Large N limit of spectral duality in classical integrable systems
R. Potapov, A. Zotov
TL;DR
The paper addresses the large N limit of spectral duality for classical Gaudin models by embedding Mat_N data into the noncommutative torus A_hbar and interpreting the Lax operators as A_hbar-valued, leading to a field-theoretic description on the torus. It develops two representations (infinite matrices and deformation quantization on T^2) that are connected by a basis change, yielding a 2+1D integrable field theory in the large N limit. A central result is the extension of Adams-Harnad-Hurtubise duality to this field-theoretic, large N setting with irregular singularities, culminating in a precise identity that equates the spectral data of the dual models.
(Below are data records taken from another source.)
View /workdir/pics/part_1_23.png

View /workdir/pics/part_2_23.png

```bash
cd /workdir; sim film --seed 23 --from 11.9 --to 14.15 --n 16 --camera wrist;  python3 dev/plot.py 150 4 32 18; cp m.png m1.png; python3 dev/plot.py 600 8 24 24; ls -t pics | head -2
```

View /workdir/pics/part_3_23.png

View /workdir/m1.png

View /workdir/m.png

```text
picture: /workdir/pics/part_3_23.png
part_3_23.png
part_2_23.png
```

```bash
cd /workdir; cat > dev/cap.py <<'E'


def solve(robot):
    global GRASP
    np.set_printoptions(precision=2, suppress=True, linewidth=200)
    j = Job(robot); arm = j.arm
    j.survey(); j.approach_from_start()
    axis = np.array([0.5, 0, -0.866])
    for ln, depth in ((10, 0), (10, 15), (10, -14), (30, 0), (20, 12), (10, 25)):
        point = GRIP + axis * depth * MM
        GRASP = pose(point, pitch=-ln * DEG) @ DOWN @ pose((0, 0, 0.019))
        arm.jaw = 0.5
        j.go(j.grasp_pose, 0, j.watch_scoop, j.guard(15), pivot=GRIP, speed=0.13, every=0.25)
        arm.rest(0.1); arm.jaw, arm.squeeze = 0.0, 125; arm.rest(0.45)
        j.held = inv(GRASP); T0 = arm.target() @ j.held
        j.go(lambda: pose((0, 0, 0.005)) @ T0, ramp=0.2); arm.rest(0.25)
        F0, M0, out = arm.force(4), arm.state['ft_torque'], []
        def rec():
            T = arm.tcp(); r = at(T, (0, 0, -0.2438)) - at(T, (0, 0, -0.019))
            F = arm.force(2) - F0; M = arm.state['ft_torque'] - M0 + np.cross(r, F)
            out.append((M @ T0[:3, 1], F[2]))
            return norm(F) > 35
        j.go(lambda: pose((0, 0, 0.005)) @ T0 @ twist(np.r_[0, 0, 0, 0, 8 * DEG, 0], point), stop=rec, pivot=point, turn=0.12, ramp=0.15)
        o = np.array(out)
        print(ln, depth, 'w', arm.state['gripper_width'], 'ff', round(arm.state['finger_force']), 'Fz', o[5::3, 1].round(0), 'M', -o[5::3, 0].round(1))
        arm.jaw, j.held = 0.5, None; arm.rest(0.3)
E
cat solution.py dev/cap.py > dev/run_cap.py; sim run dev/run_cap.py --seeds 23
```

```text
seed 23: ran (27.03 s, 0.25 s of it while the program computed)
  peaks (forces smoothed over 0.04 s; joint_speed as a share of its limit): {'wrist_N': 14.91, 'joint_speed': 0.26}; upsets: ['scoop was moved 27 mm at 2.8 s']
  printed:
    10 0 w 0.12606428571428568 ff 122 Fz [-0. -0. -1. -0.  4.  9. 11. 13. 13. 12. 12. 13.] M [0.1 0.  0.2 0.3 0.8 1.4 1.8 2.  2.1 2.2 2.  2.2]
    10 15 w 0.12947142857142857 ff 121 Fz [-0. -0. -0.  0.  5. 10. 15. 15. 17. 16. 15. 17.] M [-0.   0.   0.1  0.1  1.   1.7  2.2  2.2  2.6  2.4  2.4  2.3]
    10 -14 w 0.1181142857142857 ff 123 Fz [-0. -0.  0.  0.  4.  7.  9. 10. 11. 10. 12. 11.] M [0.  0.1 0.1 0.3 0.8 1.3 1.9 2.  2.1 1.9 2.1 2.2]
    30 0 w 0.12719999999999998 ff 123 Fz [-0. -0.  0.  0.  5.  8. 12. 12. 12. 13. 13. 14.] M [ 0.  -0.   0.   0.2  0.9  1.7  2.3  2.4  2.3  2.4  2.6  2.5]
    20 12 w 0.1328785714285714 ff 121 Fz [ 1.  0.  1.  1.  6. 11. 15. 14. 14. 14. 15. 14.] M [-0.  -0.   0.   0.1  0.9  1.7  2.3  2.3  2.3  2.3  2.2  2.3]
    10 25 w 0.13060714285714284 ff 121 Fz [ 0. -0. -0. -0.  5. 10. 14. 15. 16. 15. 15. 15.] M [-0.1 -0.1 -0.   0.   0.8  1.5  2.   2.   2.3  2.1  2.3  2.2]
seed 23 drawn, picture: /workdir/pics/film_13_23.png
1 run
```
This work links 2D/3D integrable hydrodynamics on T^2 with large N Gaudin limits and irregular singularities, with potential implications for gauge theory, Seiberg-Witten geometry, and related dualities.
Abstract
We describe the large $N$ limit of spectral duality between rational Gaudin models introduced by Adams, Harnad and Hurtubise. The limit of the ${\rm gl}_N$ model is performed by means of a noncommutative torus algebra represented by the fields on a torus with the Moyal-Weyl star product. We apply the approach developed by Hoppe, Olshanetsky and Theisen to the Gaudin-type models and describe the corresponding integrable field theory (2d hydrodynamics) on a torus. The dual model is the large $N$ limit of the ${\rm gl}_M$ Gaudin model with $N$ marked points written in the form of the Gaudin model with irregular singularities.